The strengths of this manuscript include its relatively large population, its prospective nature and focus on a relatively poorly studied population of older adults with diabetes and low physical activity level. Moreover, we present the lack of a significant effect of commonly used interventions for the treatment of T2DM on the validity of DSMF-BIA. Its weaknesses include the limited sample size in the prospective phase, the relatively short period of follow up and the fact that the study was not specifically designed to validate MF-BIA vs.
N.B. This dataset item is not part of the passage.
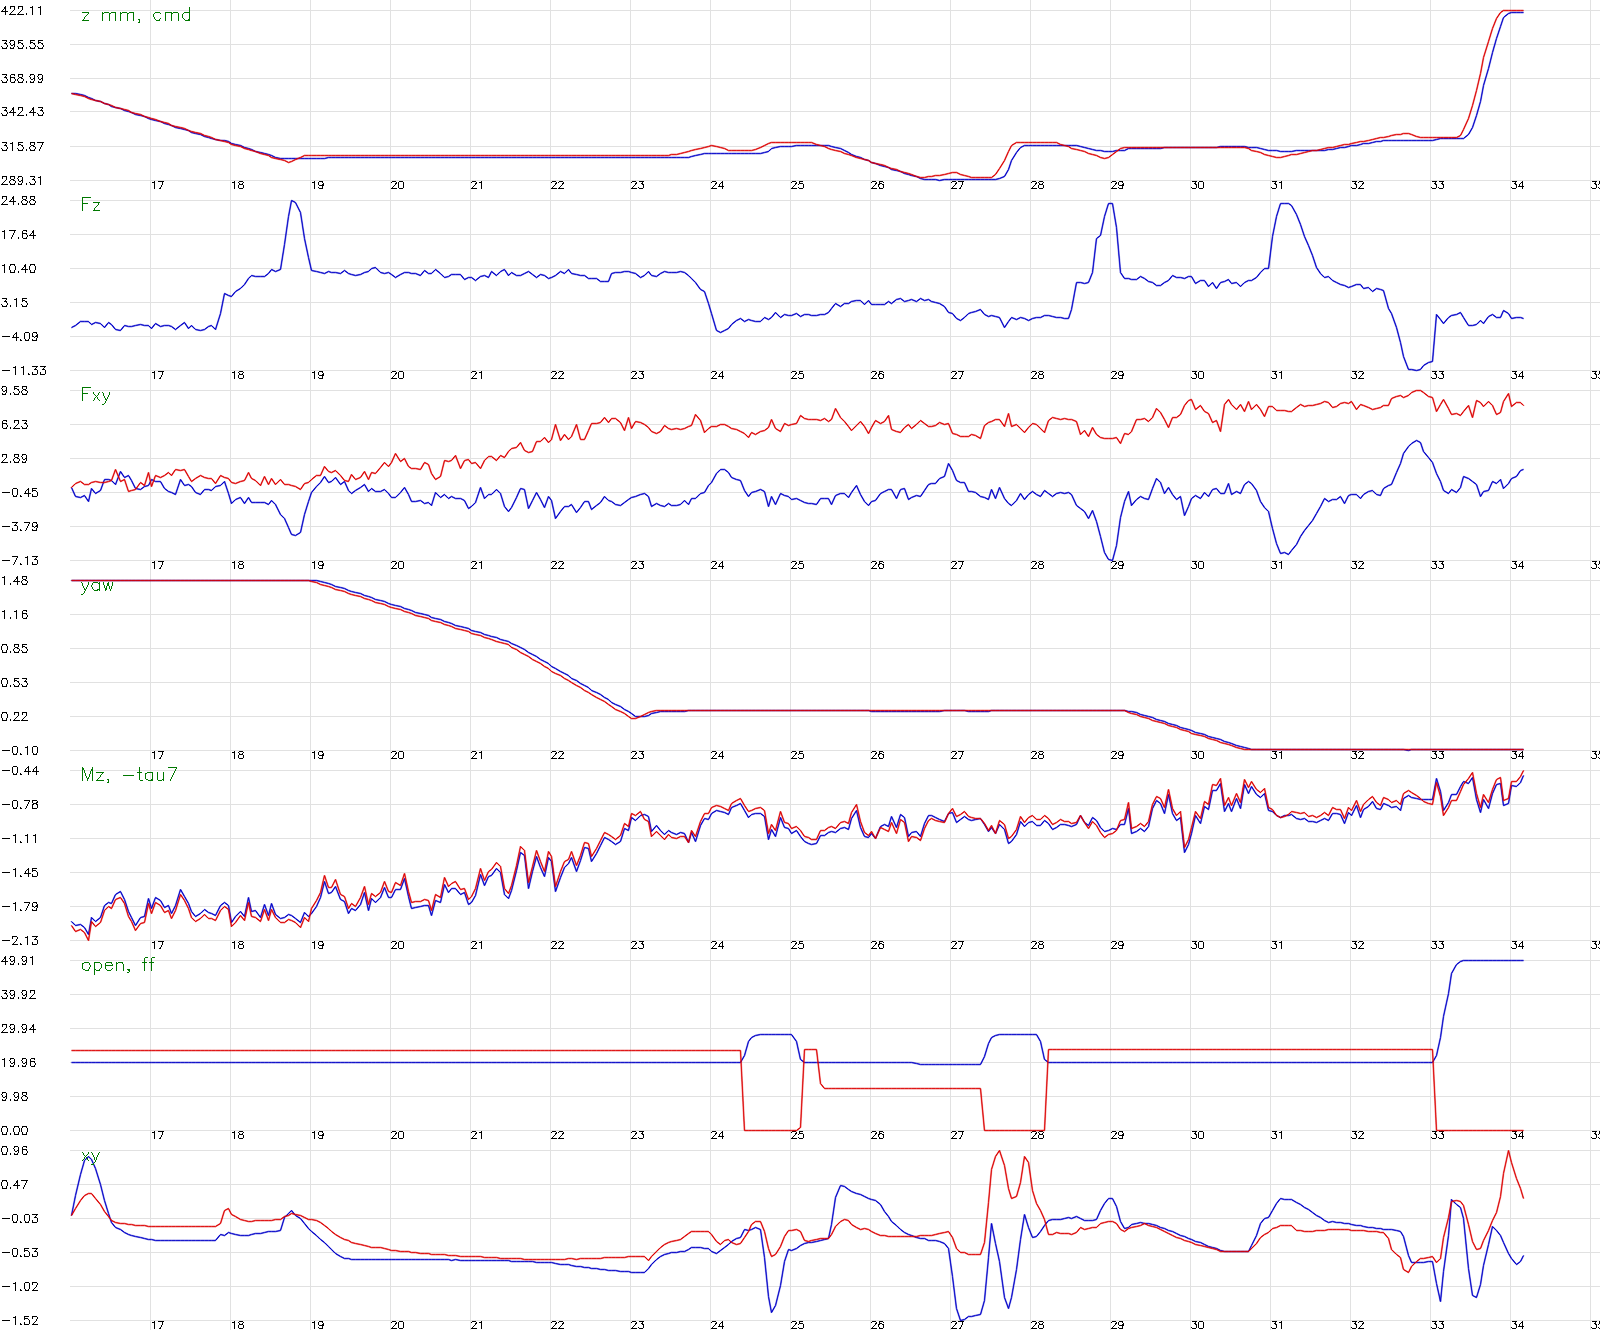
DXA. Also, the validity tested in the current paper is limited to relatively young older adults with T2DM who have limited rate of complications (with low levels of sarcopenia). In that sense the significance of the findings presented here are important for early detecting lower muscle mass for early prevention, but with the cost of limited external validity.

In conclusion, the DSMF-BIA as compared to DXA is a reliable screening technique for sarcopenia in older patients with T2DM. Accurate and accessible diagnosis of sarcopenia is crucial in older subjects with diabetes and directly affects clinical decisions and treatment [44,45,46]. The routine use of DSMF-BIA as a screening tool for sarcopenia in clinics treating older patients with diabetes should be considered.